Rudolph Augstein outright acted against his understanding of the world, with his main lead having been the idol of democracy. His example standing for extreme self-overcoming and devoteness to a high premisse.

I have mentioned before a number of ( extremely) privileged individuals whose responsible acting on benefit of reason, human community and evironment I do respect even more than the engagement of others who gained their insights on paths of average or underprivileged being.

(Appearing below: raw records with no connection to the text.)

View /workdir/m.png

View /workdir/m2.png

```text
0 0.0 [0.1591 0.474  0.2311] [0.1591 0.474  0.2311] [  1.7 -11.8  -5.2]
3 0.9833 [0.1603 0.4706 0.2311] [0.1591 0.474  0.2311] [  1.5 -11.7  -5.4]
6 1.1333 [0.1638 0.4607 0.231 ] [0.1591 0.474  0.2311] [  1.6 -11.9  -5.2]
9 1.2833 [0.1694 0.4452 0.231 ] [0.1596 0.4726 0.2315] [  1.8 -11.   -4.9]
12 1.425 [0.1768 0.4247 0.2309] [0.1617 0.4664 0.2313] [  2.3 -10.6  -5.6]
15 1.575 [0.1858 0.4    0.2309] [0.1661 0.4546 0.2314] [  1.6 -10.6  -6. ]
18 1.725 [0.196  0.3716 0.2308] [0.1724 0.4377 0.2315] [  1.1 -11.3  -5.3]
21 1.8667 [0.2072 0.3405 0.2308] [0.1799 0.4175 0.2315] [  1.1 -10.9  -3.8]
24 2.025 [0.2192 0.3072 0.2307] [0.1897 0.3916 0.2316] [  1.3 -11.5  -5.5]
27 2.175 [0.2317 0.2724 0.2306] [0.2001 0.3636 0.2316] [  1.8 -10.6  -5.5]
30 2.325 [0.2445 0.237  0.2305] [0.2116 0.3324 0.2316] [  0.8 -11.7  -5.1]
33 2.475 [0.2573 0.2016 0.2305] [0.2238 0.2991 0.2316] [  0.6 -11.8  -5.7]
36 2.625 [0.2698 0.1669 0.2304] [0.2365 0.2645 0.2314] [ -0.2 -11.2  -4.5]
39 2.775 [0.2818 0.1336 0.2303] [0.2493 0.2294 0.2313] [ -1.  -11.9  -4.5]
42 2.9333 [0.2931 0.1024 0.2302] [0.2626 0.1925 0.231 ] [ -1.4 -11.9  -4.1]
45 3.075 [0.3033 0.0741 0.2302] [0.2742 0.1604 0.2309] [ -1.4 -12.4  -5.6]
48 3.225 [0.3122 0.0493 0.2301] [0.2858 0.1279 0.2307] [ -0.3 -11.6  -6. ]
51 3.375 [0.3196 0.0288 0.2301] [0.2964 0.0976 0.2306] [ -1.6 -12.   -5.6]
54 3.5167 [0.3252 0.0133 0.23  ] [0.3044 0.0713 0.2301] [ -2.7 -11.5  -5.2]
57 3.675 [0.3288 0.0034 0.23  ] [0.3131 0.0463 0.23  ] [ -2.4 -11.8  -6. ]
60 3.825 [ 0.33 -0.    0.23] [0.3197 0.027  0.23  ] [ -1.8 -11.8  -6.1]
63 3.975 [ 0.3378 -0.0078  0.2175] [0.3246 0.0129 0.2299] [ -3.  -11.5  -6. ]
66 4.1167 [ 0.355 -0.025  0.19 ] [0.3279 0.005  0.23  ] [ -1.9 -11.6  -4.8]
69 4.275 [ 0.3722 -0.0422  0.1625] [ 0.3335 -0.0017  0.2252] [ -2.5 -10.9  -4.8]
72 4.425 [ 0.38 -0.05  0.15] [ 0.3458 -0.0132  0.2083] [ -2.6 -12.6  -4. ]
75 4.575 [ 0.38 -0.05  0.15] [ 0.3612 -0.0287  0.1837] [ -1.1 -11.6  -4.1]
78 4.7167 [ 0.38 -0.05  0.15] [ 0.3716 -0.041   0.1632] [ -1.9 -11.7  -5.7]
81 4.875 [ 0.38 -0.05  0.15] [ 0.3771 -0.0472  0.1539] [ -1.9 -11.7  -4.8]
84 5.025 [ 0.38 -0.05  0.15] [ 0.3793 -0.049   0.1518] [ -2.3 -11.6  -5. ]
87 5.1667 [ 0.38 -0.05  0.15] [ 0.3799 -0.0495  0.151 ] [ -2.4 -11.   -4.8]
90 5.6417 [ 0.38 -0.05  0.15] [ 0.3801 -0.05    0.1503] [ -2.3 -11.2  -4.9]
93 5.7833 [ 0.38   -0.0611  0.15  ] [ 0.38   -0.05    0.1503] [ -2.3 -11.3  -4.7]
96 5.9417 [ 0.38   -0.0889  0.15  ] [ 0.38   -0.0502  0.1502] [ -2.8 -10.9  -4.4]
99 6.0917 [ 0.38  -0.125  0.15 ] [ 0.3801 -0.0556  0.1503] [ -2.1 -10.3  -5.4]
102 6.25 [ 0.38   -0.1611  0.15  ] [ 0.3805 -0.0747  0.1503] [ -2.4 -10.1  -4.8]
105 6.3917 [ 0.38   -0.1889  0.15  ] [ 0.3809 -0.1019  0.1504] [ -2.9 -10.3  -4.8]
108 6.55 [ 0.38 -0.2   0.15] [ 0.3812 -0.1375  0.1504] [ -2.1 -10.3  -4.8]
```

That is, because of the greater personal challenge and seek that it takes to reach to common shore from a velvet starting point.

Ruphus

PS:
* Did you know that a drop of Fat Boy siblings was considered over Germany too?
And that it was refrained from merely for fear of duds and consequential Nazi reverse engineering?

I guess the sublime motivation for that bombing ought to have been a stop of the German´s rage in petied Russia then; or what?

PS2:
Interesting and wise post, Stephen.
  REPORT THIS POST AS INAPPROPRIATE |  Date Dec. 12 2012 13:55:29
 
Richard Jernigan

Posts: 3431
Joined: Jan. 20 2004
From: Austin, Texas USA

RE: American Freedom? (in reply to Ruphus

quote:

ORIGINAL: Ruphus


PS:
* Did you know that a drop of Fat Boy siblings was considered over Germany too?
And that it was refrained from merely for fear of duds and consequential Nazi reverse engineering?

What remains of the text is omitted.